Le Maroc a fermement condamné l'attaque de missiles lancée par l'Iran contre plusieurs États arabes, suite aux frappes menées par les États-Unis et Israël sur Téhéran et d'autres villes iraniennes.
Dans un communiqué publié le 28 février 2026, le ministère marocain des Affaires étrangères a déclaré que le Royaume du Maroc considérait cette action comme une « violation flagrante de la souveraineté nationale » des États touchés, une « atteinte inacceptable à leur sécurité » et une « menace directe à la stabilité de la région ». Les pays visés par les tirs de missiles iraniens incluent les Émirats arabes unis, le Royaume de Bahreïn, l'État du Qatar, l'État du Koweït, le Royaume hachémite de Jordanie et le Royaume d'Arabie saoudite.
Le Maroc a exprimé sa « pleine solidarité » avec les États arabes frères et a soutenu toutes les mesures légitimes prises pour répondre à cette attaque, protéger leur sécurité et assurer la quiétude de leurs citoyens et résidents.
Cette condamnation intervient alors que le Moyen-Orient est plongé dans une crise sécuritaire majeure, exacerbée par les opérations militaires conjointes des États-Unis et d'Israël contre l'Iran. Ces opérations, baptisées « Opération Fureur épique » par Washington et « Rugissement du Lion » par Tel Aviv, ont ciblé des sites liés à la direction militaire et politique iranienne, y compris des zones proches du complexe du Guide suprême Ali Khamenei.
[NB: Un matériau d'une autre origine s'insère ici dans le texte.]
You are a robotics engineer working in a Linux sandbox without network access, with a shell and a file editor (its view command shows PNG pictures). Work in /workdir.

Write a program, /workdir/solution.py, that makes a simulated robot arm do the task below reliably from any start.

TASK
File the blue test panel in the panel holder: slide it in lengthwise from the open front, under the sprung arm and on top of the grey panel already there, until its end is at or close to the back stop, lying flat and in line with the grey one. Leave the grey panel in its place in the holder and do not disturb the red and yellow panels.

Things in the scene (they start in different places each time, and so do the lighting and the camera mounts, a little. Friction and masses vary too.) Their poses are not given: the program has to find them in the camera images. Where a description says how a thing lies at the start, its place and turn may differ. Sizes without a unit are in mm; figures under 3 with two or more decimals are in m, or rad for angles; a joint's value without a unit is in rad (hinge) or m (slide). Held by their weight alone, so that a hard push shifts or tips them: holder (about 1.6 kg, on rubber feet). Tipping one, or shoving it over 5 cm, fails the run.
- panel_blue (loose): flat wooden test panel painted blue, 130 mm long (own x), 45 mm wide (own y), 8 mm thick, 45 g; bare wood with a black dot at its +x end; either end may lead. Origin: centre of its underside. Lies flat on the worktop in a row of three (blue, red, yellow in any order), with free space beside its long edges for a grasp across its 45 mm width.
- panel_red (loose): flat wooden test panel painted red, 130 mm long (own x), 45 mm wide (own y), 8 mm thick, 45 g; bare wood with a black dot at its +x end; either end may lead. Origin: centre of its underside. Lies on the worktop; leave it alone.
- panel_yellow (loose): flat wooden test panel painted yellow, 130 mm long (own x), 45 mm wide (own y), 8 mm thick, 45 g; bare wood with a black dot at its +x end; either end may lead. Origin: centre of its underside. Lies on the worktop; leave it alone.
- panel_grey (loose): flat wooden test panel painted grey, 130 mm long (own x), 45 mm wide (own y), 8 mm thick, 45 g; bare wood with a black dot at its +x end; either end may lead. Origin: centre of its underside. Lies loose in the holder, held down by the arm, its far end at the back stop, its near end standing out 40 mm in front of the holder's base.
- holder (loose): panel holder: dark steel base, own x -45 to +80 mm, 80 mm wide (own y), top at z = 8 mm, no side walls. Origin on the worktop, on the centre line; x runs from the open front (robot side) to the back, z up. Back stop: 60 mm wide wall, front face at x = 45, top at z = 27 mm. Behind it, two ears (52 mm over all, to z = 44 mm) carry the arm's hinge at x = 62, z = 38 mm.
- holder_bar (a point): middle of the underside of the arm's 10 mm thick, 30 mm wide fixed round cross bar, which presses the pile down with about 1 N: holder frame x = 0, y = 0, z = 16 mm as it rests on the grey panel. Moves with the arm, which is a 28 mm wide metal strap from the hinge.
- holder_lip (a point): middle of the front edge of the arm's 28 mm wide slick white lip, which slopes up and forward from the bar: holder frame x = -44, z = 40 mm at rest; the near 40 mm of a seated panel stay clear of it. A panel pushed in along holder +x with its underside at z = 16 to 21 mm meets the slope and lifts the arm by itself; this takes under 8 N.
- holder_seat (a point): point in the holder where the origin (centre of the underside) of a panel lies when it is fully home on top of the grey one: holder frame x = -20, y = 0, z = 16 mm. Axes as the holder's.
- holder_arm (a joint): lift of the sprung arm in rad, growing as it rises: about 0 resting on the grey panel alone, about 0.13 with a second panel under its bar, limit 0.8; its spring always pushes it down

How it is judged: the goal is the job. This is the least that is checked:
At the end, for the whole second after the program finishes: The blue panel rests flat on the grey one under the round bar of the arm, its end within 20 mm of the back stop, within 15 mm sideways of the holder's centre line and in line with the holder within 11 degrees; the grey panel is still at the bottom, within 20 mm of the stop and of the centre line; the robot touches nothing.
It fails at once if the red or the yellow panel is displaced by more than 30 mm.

En représailles, l'Iran a lancé des missiles sur des bases militaires américaines dans le Golfe et en Israël. Téhéran a confirmé avoir ciblé la base aérienne d'Al-Udeid au Qatar, la base aérienne d'Al-Salem au Koweït, la base aérienne d'Al-Dhafra aux Émirats arabes unis et le quartier général de la cinquième flotte américaine à Bahreïn. La Jordanie a également intercepté des missiles iraniens.
Les Émirats arabes unis ont rapporté avoir intercepté plusieurs missiles iraniens, mais des débris sont tombés à Abou Dhabi et à Dubaï, causant des dommages. L'attaque a suscité une vague de condamnations internationales, l'ONU appelant au respect du droit international pour maintenir la paix et la sécurité.
Le Maroc avait rompu ses relations diplomatiques avec l'Iran en 2018, accusant Téhéran de soutenir le groupe séparatiste du Front Polisario. Cette position ferme réaffirme l'engagement du Maroc envers la stabilité régionale et sa solidarité avec ses alliés du Golfe.
Le roi Mohammed VI a eu des entretiens téléphoniques avec les dirigeants des pays du Golfe, réaffirmant le soutien du Maroc à toutes les mesures qu'ils jugent nécessaires pour assurer leur sécurité. Rabat entretient des partenariats stratégiques de longue date avec les États du Conseil de coopération du Golfe, notamment en matière de coopération sécuritaire, d'investissement et de coordination politique.
La diplomatie marocaine, fidèle à sa doctrine, plaide pour la stabilité régionale, le respect de la souveraineté des États et une action coordonnée entre alliés.